Table 1: Characteristics of study participants
Characteristic Cases Controls
Age, y, mean (SD)b 37.46 (9.41) 38.61 (9.32)
Sex, n (%) males 50 (23.2) 89 (22.5)
Education, n (%)
Year 10 or less 52 (24.1) 123 (31.1)
Year 12 or TAFE 111 (51.4) 165 (41.8)
University 51 (23.6) 104 (26.3)
Ethnicity, n (%)c
White 208 (96.3) 370 (93.7)
Other 6 (2.8) 24 (6.1)
Total years smoked, median (IQR)d 6.9 (0–19) 2.0 (0–14.7)
Physical activity, n (%)e
Low 30 (14.2) 61 (16.3)
Moderate 82 (38.9) 156 (41.6)
High 99 (46.9) 158 (42.1)
Past infectious mononucleosis, n (%)
Yes 56 (25.9) 66 (16.7)
Nof 157 (72.7) 325 (82.3)
Buttock melanin density, median (IQR) 1.2 (0.7–2.0) 1.4 (0.8–2.7)
Freckling as a teenager, n (%)
No freckles 57 (26.4) 108 (27.3)
Few freckles 99 (45.8) 169 (42.8)
Some freckles 44 (20.4) 86 (21.8)
Many freckles 14 (6.5) 32 (8.1)
End of summer tan, n (%)
Dark 44 (20.4) 83 (21.0)
Medium 85 (39.4) 155 (39.2)
Light 50 (23.2) 107 (27.1)
No tan 35 (16.2) 49 (12.4)
Reaction to 1 hour of summer sun, n (%)
Burn then peel 97 (44.9) 153 (38.7)
Burn then tan 83 (38.4) 164 (41.5)
Tan only 34 (15.7) 77 (19.5)
Abbreviations: FDE = first demyelinating event; IQR = interquartile range; TAFE = Technical and Further Education
a. Numbers not adding to totals represent missing data, generally <1%.
b. Age at interview.
c. Assessed by the study nurse at interview; other includes Asian, Aboriginal and Torres Strait Islander and African.
d. Total years smoked, continuous variable.
e.
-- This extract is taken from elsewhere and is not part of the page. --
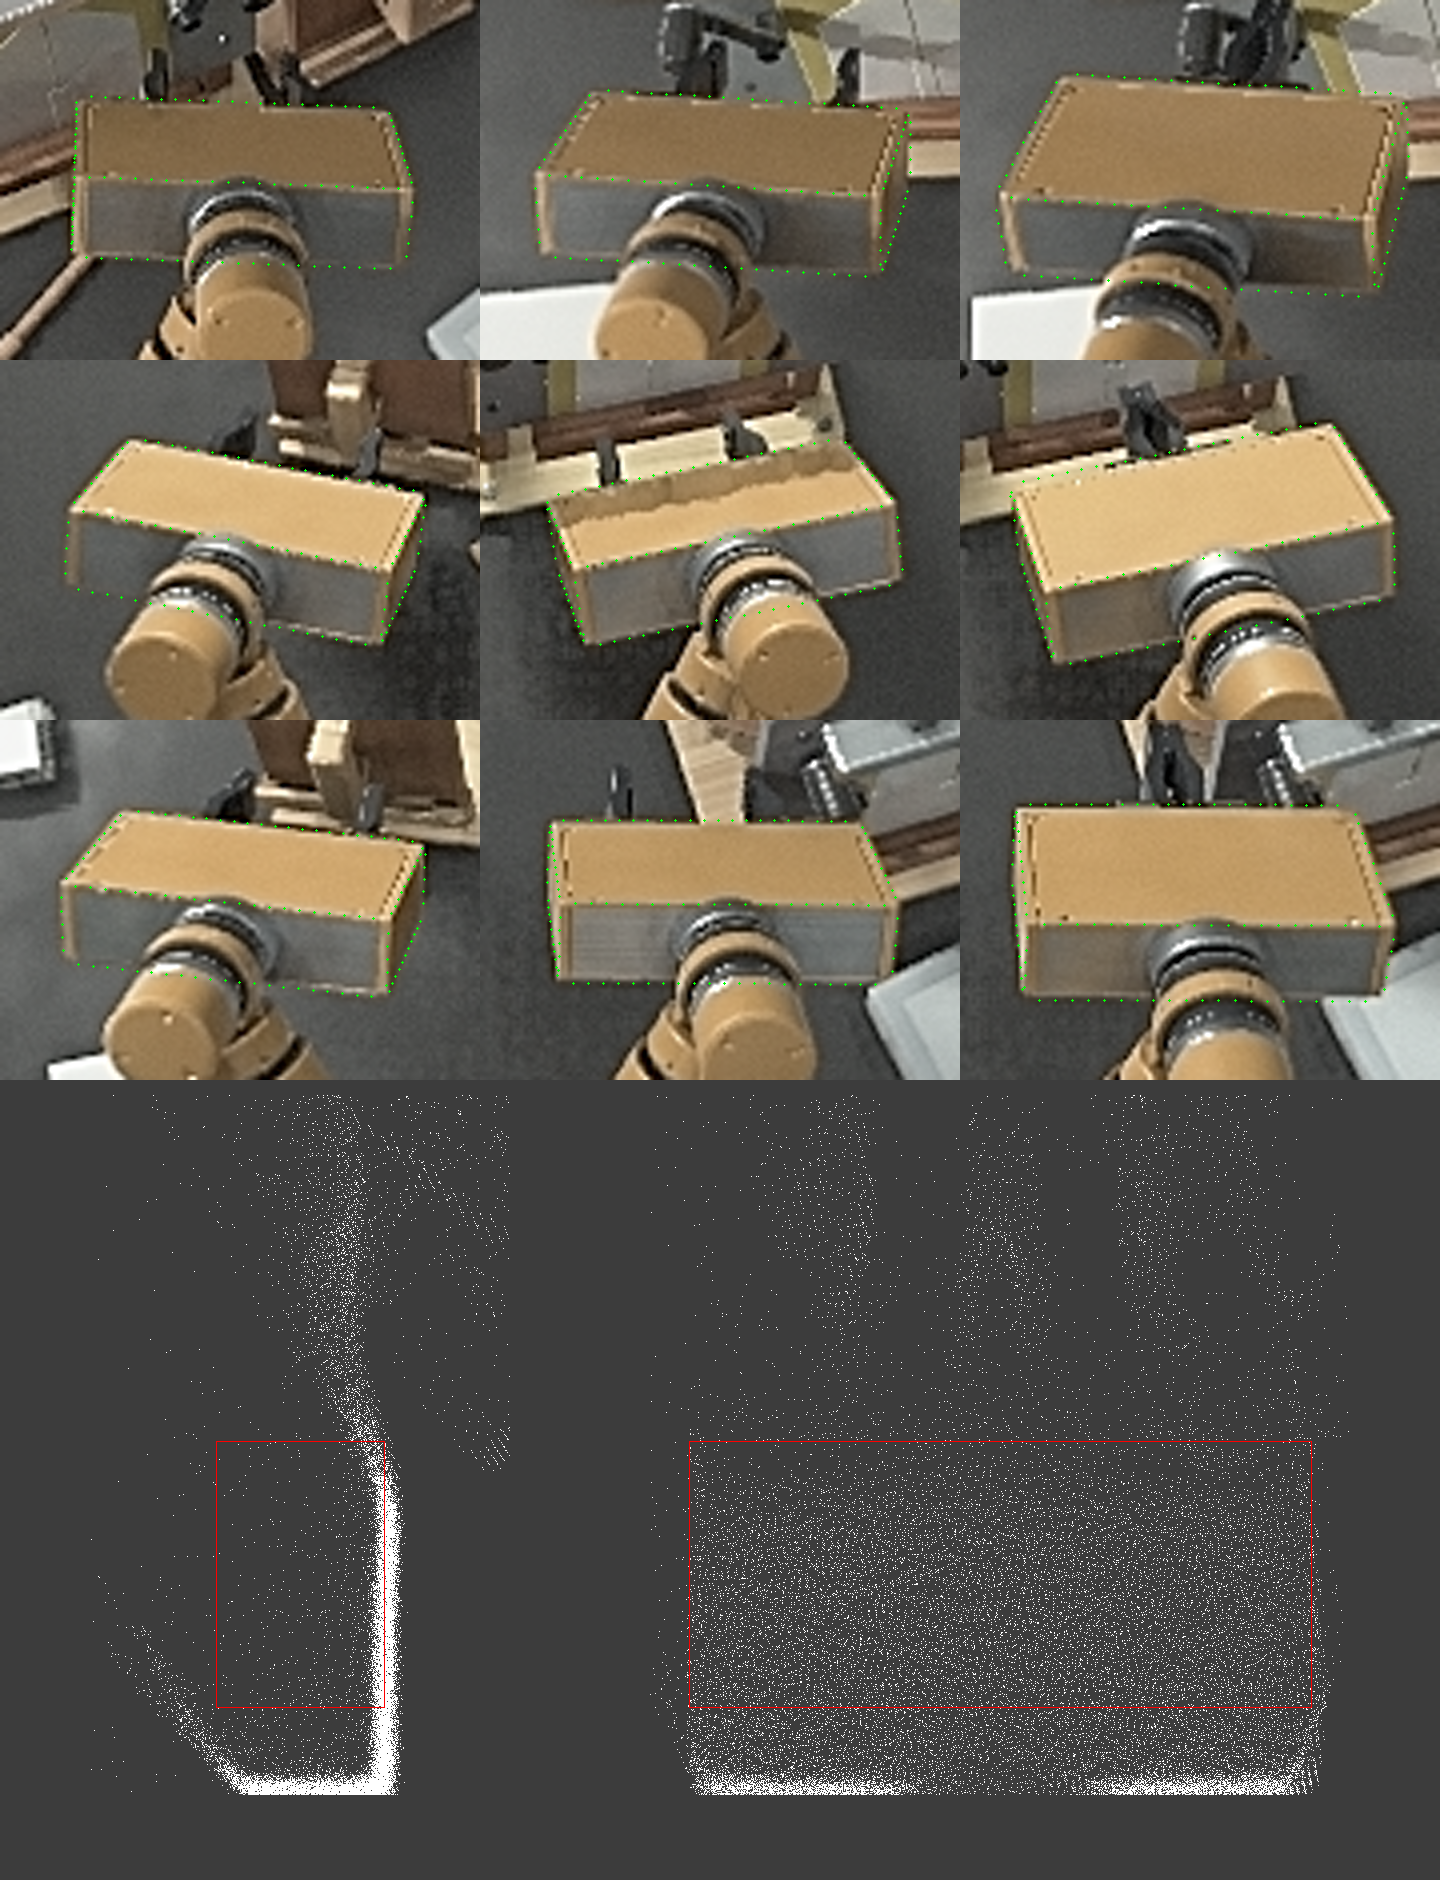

Physical activity was scored and categorised according to the International Physical Activity Questionnaire.
f. Includes “Don’t know” responses to questions.
Table 2: Adjusteda Odds Ratios and 95% Confidence Intervals for sun exposure and vitamin D exposure and FDE
aORa 95% CI
Leisure time UV dose 6 years–current age (per 1,000 kJ/m2 increase) 0.70 (0.53–0.94)
Actinic skin damage score (>3vs ≤3) 0.42 (0.26–0.70)
UV dose preceding the FDE 0.58 (0.30–1.14)
25(OH)D levels (per 50 nmol/L increase) 0.68 (0.48–0.98)
Abbreviations: AOR = adjusted odds ratio; CI = confidence interval; FDE = first
demyelinating event;
UV = ultraviolet.
a. Adjusted for total years smoked, history of infectious mononucleosis, physical activity, and buttock melanin density.